Em 2010 saí cedo à rua para comprar o álbum “do amor e dos dias” de Camané. Nesse mesmo dia, à noite, num dos telejornais generalistas a canção apresentada foi “Porta Aberta”. Não era nem single radiofónico nem a minha música preferida nessas primeiras audições. Após várias apresentações televisivas e diversos concertos lá havia a enfase no tal tema que eu não apreciava de forma especial. Passaram quase dois anos até que, num dia como outro qualquer, eu entendesse que a limpidez da voz, a história a contar e todo esse fado a transmitir estavam nesse “Porta Aberta” como em nenhum outro daquele álbum.
É hoje 2015 e saí cedo à rua para comprar o novo álbum de Camané, Infinito Presente. Nestas primeiras impressões, de seis passagens completas pelo disco, duas no carro, duas em casa e duas de auscultadores há de novo a euforia de estar com um objecto artesanal na mão. É um disco produzido por poetas, pintores, amantes. Tem o calor da novidade mas a precisão de uma cirurgia coronária.

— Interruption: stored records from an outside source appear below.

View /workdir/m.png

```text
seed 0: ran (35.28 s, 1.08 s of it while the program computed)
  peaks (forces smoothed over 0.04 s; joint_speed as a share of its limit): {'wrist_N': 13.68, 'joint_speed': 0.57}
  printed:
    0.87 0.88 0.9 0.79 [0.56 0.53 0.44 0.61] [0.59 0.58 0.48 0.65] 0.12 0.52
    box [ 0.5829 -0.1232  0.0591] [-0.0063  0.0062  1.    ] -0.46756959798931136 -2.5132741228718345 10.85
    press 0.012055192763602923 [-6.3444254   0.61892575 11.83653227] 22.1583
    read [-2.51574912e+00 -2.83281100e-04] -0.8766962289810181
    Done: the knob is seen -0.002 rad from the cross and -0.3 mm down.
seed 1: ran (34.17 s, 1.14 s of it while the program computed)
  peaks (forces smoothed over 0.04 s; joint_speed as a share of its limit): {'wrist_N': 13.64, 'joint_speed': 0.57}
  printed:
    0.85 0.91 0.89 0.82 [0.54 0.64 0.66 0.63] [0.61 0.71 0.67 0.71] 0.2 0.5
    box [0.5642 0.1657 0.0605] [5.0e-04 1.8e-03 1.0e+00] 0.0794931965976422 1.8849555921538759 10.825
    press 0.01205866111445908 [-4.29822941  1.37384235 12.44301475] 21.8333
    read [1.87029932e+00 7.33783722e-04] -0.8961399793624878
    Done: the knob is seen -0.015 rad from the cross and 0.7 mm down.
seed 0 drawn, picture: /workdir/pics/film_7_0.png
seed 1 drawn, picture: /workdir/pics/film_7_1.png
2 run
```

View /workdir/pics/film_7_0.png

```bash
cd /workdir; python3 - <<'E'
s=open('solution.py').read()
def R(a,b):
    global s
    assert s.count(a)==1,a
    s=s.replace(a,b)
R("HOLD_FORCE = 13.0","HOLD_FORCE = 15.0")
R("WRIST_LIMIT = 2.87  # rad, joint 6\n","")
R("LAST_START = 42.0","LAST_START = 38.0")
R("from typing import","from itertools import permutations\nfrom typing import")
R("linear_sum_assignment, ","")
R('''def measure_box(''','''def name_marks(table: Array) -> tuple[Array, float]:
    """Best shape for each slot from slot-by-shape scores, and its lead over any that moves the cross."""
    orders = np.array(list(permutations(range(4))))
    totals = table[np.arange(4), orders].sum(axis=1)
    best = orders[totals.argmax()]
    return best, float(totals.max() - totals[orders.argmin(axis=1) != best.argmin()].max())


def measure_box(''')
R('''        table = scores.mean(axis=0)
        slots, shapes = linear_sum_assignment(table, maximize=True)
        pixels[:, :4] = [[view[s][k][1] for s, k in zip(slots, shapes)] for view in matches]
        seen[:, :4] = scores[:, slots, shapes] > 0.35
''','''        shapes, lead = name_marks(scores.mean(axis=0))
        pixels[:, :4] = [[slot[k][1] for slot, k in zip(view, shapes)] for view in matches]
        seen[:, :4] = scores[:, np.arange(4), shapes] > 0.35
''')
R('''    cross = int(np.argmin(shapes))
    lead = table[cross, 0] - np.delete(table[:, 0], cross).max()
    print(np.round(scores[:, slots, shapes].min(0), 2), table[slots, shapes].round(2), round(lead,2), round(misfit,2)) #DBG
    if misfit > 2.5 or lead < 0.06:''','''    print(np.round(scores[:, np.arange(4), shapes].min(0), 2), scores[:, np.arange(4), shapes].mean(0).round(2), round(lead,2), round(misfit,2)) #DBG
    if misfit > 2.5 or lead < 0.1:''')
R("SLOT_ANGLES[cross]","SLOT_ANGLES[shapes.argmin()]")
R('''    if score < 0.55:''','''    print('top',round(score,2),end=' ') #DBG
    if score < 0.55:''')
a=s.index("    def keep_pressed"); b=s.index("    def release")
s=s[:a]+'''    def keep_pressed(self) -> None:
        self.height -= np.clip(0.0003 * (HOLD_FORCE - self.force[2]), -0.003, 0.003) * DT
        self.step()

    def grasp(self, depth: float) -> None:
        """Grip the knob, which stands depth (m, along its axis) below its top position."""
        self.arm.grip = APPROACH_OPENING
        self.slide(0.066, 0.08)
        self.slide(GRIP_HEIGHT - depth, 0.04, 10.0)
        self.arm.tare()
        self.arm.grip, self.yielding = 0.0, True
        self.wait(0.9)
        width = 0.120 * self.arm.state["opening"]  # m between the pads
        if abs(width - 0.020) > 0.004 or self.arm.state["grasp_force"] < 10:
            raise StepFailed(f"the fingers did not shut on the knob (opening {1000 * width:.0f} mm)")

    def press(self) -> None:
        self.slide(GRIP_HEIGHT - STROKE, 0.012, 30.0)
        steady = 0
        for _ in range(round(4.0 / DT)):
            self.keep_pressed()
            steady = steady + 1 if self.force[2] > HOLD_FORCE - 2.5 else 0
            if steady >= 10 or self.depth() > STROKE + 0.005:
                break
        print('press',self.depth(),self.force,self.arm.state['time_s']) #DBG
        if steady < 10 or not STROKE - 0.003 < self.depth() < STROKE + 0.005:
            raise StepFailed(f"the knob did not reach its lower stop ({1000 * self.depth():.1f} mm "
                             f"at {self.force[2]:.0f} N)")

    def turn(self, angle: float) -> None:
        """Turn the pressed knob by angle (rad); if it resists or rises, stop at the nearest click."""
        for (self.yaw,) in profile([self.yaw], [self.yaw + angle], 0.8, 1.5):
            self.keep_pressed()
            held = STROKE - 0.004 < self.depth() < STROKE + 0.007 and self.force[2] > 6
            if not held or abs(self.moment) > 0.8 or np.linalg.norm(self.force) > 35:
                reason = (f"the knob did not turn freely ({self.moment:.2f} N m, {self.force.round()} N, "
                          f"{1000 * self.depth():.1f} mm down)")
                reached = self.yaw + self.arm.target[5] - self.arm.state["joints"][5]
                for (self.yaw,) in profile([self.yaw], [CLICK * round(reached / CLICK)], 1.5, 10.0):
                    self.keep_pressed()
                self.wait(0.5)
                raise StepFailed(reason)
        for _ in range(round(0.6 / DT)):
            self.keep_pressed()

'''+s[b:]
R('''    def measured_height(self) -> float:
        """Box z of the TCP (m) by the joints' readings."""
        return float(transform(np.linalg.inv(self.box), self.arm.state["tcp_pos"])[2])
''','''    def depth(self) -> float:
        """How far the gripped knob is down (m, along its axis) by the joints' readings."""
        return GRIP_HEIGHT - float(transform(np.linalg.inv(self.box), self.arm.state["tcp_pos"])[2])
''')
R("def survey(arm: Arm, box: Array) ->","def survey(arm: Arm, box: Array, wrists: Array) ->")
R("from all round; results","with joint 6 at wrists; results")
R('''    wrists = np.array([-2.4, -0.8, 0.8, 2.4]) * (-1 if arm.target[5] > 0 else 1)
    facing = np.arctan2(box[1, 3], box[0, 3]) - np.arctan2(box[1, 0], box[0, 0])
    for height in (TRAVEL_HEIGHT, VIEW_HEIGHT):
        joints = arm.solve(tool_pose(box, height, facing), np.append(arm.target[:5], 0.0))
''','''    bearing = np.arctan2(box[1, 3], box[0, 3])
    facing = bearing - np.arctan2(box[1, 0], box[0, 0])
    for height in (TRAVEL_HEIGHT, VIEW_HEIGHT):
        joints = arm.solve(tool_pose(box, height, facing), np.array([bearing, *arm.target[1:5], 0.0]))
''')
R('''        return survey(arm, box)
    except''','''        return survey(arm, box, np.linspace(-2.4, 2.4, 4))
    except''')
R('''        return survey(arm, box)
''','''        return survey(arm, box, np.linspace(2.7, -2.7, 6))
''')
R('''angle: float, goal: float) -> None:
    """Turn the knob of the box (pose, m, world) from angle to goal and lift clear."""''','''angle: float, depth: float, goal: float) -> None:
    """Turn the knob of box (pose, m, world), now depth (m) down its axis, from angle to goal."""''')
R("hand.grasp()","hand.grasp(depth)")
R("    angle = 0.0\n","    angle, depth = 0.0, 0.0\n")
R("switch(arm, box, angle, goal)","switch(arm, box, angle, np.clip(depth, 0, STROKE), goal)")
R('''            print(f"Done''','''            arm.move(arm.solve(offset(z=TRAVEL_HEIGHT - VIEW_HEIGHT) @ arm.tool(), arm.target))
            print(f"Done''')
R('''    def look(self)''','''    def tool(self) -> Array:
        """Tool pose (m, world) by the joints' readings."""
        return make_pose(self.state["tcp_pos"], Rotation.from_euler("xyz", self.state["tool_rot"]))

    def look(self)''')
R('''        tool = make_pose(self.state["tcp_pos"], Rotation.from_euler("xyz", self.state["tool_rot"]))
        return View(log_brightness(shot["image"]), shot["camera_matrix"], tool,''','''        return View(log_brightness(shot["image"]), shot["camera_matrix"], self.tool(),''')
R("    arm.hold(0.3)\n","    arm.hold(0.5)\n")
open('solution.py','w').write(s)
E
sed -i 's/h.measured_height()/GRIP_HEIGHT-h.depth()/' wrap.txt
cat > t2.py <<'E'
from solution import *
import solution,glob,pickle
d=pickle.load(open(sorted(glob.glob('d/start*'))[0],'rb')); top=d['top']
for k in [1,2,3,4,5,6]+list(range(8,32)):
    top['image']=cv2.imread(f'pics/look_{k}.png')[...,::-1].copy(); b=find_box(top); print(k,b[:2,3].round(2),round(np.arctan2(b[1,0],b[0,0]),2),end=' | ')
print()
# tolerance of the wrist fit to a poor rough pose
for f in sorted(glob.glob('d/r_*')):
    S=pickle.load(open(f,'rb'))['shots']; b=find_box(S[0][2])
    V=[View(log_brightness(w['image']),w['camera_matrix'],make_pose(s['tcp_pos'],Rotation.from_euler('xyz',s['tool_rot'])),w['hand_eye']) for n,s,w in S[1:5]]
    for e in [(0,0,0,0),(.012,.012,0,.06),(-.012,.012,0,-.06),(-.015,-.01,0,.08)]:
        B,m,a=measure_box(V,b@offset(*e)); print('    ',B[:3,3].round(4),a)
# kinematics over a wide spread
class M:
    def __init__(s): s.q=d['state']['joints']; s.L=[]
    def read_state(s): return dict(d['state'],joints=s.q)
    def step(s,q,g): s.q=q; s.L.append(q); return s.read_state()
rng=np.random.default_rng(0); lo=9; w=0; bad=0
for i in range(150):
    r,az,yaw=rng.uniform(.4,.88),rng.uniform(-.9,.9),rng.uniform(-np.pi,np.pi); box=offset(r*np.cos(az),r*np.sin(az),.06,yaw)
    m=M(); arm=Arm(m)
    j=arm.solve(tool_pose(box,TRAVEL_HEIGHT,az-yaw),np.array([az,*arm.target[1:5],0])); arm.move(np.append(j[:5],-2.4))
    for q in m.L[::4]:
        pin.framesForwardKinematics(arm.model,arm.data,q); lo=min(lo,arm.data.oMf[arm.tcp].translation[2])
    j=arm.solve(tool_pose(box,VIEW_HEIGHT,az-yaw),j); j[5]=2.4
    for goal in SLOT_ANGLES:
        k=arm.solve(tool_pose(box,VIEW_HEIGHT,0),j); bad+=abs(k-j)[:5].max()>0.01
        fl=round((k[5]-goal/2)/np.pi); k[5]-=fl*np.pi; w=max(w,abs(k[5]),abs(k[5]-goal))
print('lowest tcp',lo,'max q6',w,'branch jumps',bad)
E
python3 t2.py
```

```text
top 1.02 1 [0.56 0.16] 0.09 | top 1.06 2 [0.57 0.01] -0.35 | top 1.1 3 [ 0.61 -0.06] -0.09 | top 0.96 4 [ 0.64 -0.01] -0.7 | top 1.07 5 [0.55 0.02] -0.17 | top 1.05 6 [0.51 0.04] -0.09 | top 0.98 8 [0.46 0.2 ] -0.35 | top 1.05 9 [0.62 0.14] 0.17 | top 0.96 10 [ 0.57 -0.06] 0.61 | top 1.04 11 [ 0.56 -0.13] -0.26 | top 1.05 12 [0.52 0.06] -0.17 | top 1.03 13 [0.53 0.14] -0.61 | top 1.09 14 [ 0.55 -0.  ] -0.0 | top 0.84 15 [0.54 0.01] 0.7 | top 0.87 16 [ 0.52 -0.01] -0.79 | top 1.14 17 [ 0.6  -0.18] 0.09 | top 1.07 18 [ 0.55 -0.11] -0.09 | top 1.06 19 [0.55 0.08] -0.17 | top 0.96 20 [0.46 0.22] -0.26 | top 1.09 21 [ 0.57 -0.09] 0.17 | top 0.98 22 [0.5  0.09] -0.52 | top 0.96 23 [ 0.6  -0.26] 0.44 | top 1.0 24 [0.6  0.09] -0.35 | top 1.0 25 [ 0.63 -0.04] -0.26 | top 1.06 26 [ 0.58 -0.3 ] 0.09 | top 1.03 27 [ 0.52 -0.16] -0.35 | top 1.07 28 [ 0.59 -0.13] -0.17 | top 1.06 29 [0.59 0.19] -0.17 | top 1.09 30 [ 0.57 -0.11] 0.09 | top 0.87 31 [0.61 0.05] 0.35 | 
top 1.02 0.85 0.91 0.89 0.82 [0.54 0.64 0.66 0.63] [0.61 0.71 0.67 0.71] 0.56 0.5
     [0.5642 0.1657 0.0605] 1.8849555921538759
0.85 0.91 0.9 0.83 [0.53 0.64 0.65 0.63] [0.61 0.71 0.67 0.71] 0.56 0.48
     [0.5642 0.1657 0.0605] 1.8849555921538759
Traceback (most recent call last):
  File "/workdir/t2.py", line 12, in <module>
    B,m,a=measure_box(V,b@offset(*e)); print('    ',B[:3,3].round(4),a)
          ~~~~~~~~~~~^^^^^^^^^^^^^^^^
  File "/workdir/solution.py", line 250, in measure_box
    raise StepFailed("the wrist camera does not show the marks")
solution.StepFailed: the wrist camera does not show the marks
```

Logo ali, no tema de abertura “Os Dois Horizontes”, há todos os arabescos a que as cordas de José Manuel Neto, Carlos Manuel Proença e Carlos Bica nos habituaram neste constante e fiável estado de graça em que se encontram os instrumentos e os homens que os fazem trinar. E claro, Camané de peito aberto como também é costumeiro, na sua voz de uma fragilidade delicada e somente aparente, a merecer todas as palavras e a pedir ouvir com auscultadores que envolvam. Este disco, tal como os anteriores, é para ser ouvido exclusivamente. Não é para ter a tocar de fundo num jantar ou enquanto se lê. Canções como “Conta e Tempo”, “Medalha da Senhora das Dores”, “Quatro Facas” ou “A Correr” merecem todo o respeito e atenção.
Se o “do amor e dos dias” era um disco do quotidiano do bom e do mau comportamento citadino este “Infinito Presente” é um disco acerca da passagem do tempo, serena e saboreada. É uma colecção de histórias sem ânsias, nem tristezas, nem resignações num espaço só seu de quietude. Há aquela existência leve do intangível poético. Há o estar em paz com isto tudo.
Há uma canção chamada “Quando o Fado Acontece” que explica, entre outras estrofes: “Que ao ouvi-lo mais parece / que já não vem da garganta / Quando é a alma que canta / É quando o fado acontece.” E é muito isso, quando os instrumentos, cordas de guitarra e vocais se juntam assim, como neste álbum, o fado acontece. E quando assim é só nos resta agradecer e ouvir em silêncio, como diz a tradição.